After his departure from Cradle of Filth, Powell returned to university where he earned a first class degree in music (and won The Phillip John Lord Composition Prize) and completed a PhD in music composition in 2013.

Powell is featured on the Type O Negative DVD Symphony for the Devil. He played live keyboards for Tiamat in 2006 to 2007.

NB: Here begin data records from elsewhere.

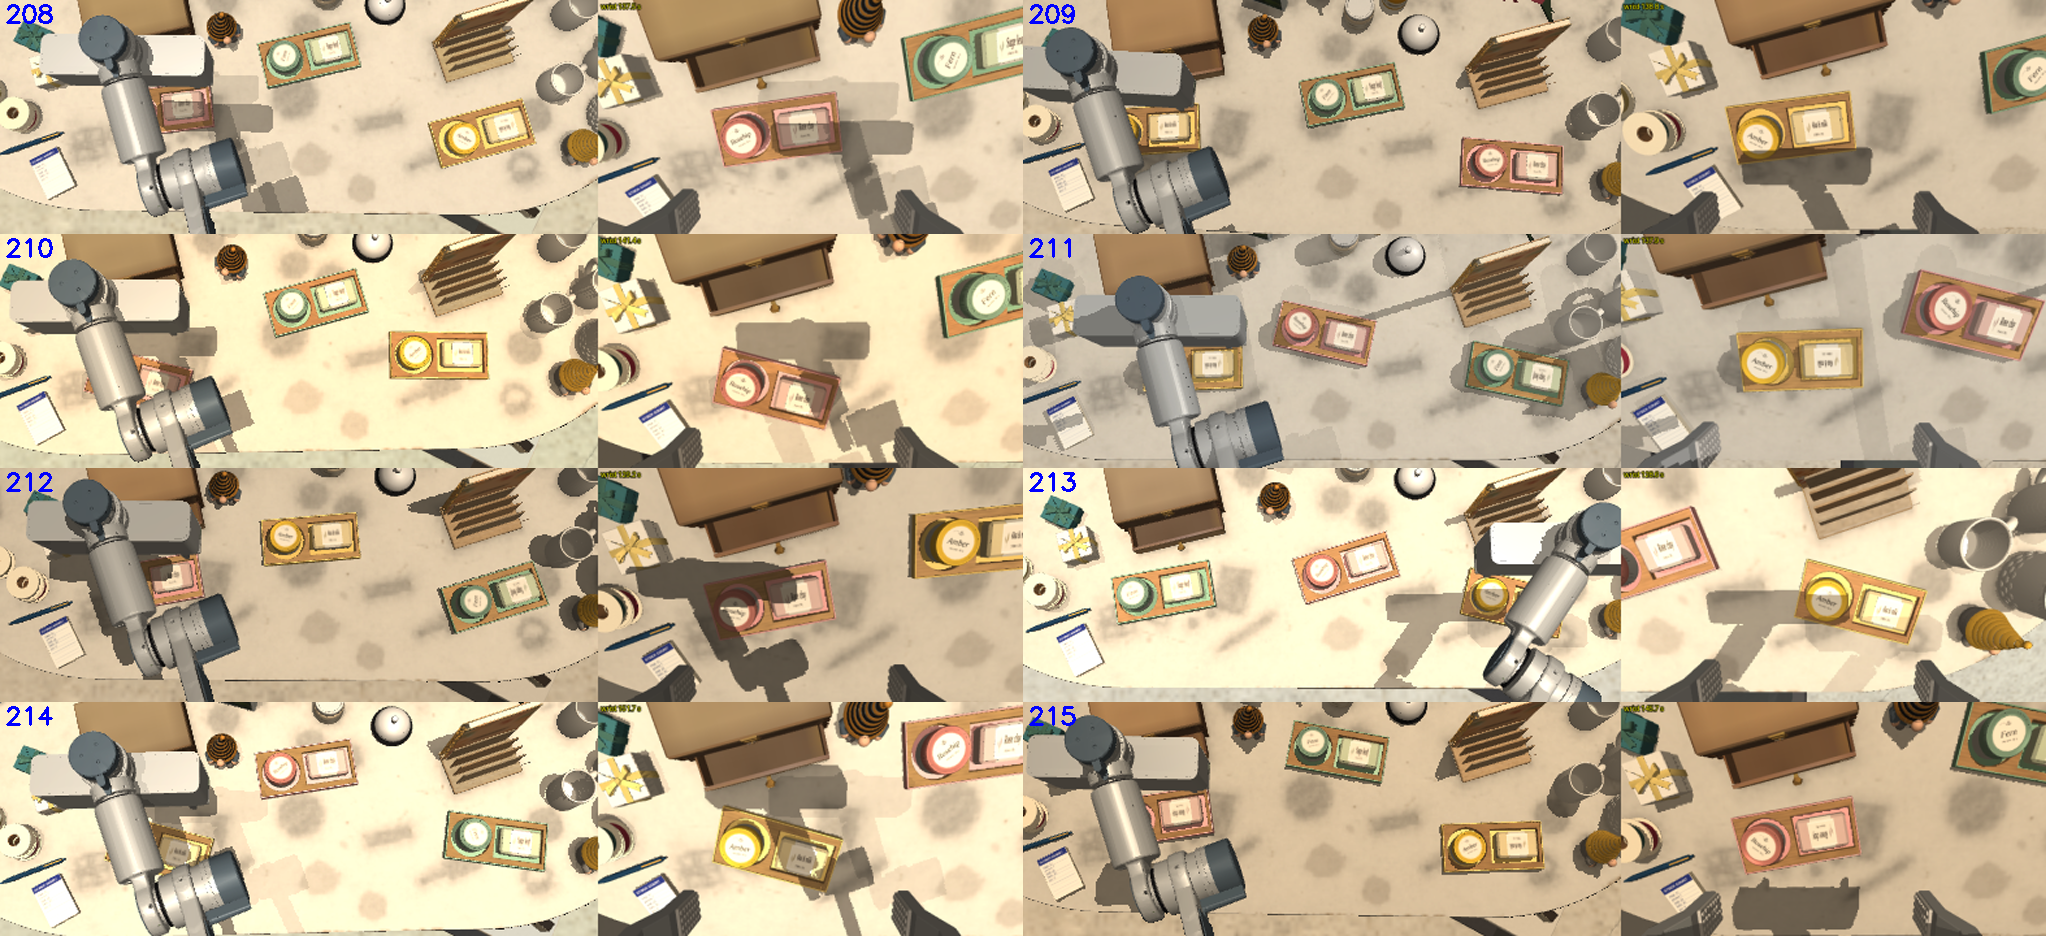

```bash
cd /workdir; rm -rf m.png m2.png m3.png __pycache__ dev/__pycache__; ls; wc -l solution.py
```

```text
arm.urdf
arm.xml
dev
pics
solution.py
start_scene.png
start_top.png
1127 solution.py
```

He toured with Alternative 4 as live keyboard player in 2011 and 2012. He wrote and played keyboards for the 2013 album "When the Circle of Light Begins to Fade" from Australian band The Eternal. He also toured as live keyboard player for Solstafir in 2016. In 2016, he wrote and played keyboards on Lawnmower Deth's first single after 22 years "I am Cob" which received airplay on BBC Radio 2 courtesy of Simon Mayo. Most recently, he played and composed keyboards for the Dutch band Bleeding Gods' album, "Dodekathlon" released February in 2018. Powell also wrote and played on the album "Waiting for the Endless Dawn" by The Eternal, released in 2018.